How Web Services Function
The SAP NW Application Server supports the providing and consuming of Web Services. It does this using Web Services standards: XML, SOAP, the Web Service Definition Language (WSDL), and Universal Description, Discovery, and Integration (UDDI).
SOAP is a general format for XML messages. Different transport protocols can be included in this format. Using WSDL, you describe the actual interface of your Web service, which consists of method names and input and output messages. At runtime, the message are packed using SOAP and transferred in this form.
UDDI is a type of address service for Web Services. There you will find published the basic data you need to call a Web service. As a Web service provider, you can publish your services there.

If you wish to provide a certain function written in ABAP as a Web service, you can wrap this using a Web service. This is the so-called inside-out approach. With it, you can make an existing standard interface (for example, a function module) accessible as a Web service using tools and wizards.
If you wish to call a Web service from within an ABAP program, you can also have a proxy class created using the tools on the basis of the WSDL description of the respective Web service. It is of no significance how the Web service was implemented on the server side. The client proxy takes care of the technical aspects – such as creating a SOAP message, the transport layer, or security settings. It encapsulates the communication therefore. The developer of the client application can thus concentrate on the creation of business functions.

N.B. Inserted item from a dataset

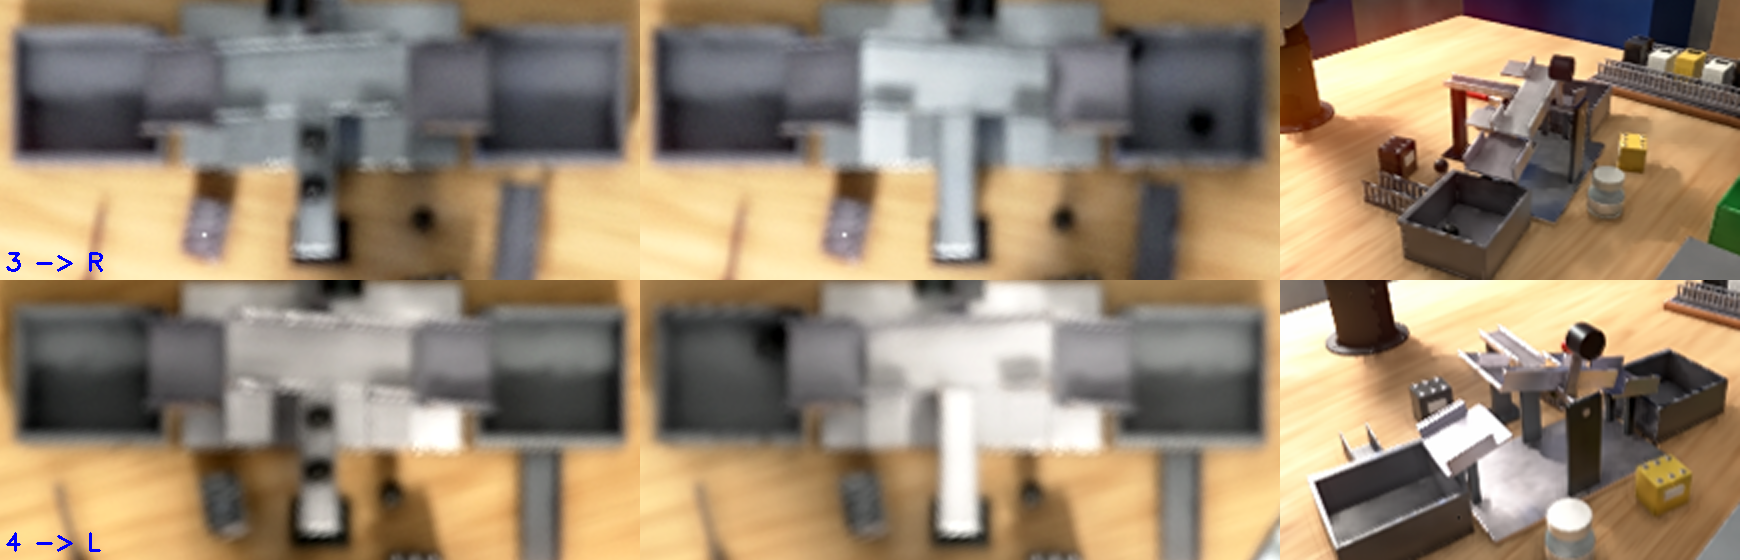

Here you can provide one and the same function in different Web services. Web services provide an implementation abstraction. This means that. for a Web service, you fill certain input parameters of a function with default values and, in another Web service, provide the same function with all its parameters. For example, the customer of a Web shop for a textile manufacturer does not wish to be bothered with internal posting details for his or her order. In such a case, the Web service solution would be to fill certain parameters – for example, the company code – with default values already on the Web service provider side, and to provide the Web service client only with parameters that he or she can actually specify. A department store, on the other hand, would like to provide its order with the same manufacturer with a wider range of business posting data. The Web service with all input values for the function behind it has been designed for this purpose.